For running your program, try typing
from your console/terminal/whatever after having navigated (by typing "cd directoryname" and "dir"/"ls" repeatedly) to the directory where your program is. After having typed the execution command once, you can just push the up arrow on your keyword to restore that command on the command line. So under ideal conditions, executing your program should consist of four actions: pushing a keyboard shortcut to save, switching to a terminal window, pushing the up arrow key, and pushing enter.
Probably the instructions I just gave you will be hard to follow because they are awfully compressed and I don't know your platform. So feel free to tell me if you run into a problem. You may wish to make an explicit effort to learn the command line; I believe there is a Hard Way book about it.
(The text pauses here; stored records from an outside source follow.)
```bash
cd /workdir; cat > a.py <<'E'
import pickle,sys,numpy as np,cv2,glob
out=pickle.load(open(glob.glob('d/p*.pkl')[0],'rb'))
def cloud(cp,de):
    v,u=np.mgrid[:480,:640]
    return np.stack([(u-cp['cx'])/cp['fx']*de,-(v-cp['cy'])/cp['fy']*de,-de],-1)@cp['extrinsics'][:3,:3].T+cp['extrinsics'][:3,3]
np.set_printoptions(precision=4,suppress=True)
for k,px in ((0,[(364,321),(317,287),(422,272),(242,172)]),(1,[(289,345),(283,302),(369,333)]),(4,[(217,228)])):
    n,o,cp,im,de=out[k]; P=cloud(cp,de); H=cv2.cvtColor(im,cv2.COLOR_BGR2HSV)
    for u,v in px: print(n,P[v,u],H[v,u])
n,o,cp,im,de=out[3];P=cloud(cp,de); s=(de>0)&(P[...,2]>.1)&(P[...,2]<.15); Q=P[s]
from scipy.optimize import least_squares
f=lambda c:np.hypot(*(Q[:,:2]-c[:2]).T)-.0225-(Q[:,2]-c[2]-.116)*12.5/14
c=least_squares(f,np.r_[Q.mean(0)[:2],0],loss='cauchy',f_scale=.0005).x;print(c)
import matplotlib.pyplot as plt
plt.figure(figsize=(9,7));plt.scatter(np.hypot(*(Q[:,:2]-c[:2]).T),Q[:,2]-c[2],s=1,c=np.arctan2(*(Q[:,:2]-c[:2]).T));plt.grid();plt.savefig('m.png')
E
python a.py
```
Another option is to use the editor that comes shipped with Python, sometimes referred to as IDLE. Once you figure out where it is and start it running, go to the file menu and choose new document or something like that. Then press F5 at any time. It should prompt you to save and then run your program. (If I recall correctly.)
I'm sure there's something unclear here, so please respond if you get stuck.
Thank you very much for your elaborate reply. Unfortunately I do seem to have miscommunicated; those steps as described by you are exactly what I dread. I feel like I do not know enough to ask the right questions, so: I want a program which lets me debug with as less actions as possible while also giving me easily accessible help/documentation. They seem to be called IDEs.
IDLE (which comes with Python) is an IDE. It simplifies testing to the point where you pretty much just hit F5 then hit enter to give it permission to save, and you see the result right away. Alt-tab brings the file you are editing back to the front when you are ready to fix the bug or continue hacking. I've used it on Windows and Linux and the experience is pretty much exactly the same either way. There is also a help menu which takes you to the documentation website where you can search for whatever you are looking for.